Reframe your thinking
When you stop drinking, your first inclination might be to feel as though you’re missing out on something or depriving yourself of joy. But instead, reframe your thinking and look at it as a positive experience instead. For me, it helped to think things such as “I get to wake up tomorrow feeling refreshed and clear-headed” or “I get to spend the day without any ‘hangxiety’ or regret”.
Tell your friends
If this is something that’s important to you, then it should be important to your friends too. Tell them the reasons why you’re going sober and ask for their support. Hopefully, this will mean that they won’t put any pressure on you at the pub, or it might even encourage them to try giving up alcohol too – then you can support each other.
Find another outlet
Having a drink was usually my main outlet for unwinding, socialising, and to alleviate boredom. When I stopped, I suddenly had to find other things to do when I was in those same situations. Finding a new activity to fill the time normally spent drinking is important, because if you have no other options, you’re likely to fall back into old habits.
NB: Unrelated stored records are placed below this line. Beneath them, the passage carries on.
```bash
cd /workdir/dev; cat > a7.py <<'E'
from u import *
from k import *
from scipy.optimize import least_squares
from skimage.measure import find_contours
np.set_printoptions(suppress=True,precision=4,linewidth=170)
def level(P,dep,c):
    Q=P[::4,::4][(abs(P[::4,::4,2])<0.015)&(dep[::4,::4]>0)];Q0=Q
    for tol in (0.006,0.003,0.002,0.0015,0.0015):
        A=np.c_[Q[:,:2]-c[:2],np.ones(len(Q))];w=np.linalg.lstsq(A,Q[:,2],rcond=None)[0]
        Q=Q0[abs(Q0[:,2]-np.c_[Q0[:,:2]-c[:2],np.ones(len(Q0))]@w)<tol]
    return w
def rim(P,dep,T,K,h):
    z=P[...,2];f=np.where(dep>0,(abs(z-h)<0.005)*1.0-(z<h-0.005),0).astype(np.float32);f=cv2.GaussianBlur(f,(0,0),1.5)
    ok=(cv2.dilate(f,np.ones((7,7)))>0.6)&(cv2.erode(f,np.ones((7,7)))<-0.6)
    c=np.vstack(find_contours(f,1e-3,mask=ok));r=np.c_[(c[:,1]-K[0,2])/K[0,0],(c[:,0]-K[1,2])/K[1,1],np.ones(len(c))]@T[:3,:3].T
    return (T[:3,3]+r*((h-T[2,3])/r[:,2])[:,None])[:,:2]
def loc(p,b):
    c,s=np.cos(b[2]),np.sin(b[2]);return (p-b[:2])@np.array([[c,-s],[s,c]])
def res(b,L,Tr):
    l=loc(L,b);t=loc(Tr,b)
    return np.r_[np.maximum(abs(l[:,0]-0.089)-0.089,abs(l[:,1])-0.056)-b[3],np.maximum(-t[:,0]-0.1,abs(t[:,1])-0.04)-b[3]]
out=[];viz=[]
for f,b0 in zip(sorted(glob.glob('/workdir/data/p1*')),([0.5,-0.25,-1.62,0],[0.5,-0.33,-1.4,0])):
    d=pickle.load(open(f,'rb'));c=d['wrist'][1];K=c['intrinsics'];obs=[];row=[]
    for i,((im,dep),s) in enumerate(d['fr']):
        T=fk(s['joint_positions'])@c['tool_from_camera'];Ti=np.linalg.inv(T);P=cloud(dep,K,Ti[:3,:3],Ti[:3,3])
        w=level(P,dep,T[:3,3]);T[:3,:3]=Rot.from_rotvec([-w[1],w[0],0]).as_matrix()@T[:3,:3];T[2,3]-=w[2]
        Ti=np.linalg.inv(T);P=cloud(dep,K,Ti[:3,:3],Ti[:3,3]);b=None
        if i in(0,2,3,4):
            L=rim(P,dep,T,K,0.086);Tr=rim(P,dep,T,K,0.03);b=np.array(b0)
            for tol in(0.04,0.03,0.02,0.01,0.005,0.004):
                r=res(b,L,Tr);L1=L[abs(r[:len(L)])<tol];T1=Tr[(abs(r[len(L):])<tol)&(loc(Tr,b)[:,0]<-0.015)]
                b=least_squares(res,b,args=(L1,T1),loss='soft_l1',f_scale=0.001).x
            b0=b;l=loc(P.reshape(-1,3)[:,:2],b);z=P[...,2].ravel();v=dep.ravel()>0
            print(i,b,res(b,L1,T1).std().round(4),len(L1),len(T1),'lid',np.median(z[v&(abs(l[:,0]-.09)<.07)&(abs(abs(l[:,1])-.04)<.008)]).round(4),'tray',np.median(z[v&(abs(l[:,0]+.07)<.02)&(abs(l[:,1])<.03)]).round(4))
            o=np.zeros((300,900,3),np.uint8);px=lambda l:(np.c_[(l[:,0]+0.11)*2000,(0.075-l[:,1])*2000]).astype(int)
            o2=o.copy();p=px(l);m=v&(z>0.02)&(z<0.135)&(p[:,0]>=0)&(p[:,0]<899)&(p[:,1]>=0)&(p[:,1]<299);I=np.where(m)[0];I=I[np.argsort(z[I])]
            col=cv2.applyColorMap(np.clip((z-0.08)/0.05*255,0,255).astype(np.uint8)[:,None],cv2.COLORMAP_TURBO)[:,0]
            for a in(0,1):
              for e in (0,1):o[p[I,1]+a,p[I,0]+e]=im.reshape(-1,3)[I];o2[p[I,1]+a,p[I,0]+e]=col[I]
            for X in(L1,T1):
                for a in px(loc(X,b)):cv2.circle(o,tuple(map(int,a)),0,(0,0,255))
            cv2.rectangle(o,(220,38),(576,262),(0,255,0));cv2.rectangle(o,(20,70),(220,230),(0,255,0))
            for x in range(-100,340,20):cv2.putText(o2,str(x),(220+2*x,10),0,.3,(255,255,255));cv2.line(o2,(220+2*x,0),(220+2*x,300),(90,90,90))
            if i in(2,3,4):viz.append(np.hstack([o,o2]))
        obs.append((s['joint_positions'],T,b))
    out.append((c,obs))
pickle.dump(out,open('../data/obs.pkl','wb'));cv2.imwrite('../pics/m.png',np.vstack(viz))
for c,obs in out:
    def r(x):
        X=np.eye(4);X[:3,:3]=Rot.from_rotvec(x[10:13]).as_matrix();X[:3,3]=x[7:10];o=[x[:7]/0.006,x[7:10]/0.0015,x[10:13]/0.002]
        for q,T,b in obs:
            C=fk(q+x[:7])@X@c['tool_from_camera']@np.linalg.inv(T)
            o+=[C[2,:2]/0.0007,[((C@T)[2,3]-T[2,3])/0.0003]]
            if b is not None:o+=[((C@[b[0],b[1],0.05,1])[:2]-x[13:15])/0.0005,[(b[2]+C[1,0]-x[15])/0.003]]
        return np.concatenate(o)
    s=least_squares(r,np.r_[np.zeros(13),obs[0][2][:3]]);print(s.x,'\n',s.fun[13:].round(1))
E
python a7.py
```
Instead, going for a run, practicing yoga and watching mindless TV has helped me to unwind. Throwing on a podcast has also helped to alleviate boredom, while going for walks with friends has been a great way to do something social that doesn’t revolve around alcohol.
Whatever your reasons are for considering time off drinking alcohol, there’s no doubt that even a short break can do you good. If it ever feels tough, just remember that you’re doing something truly positive for your mind, body, and wallet. And, as ever, be gentle with yourself.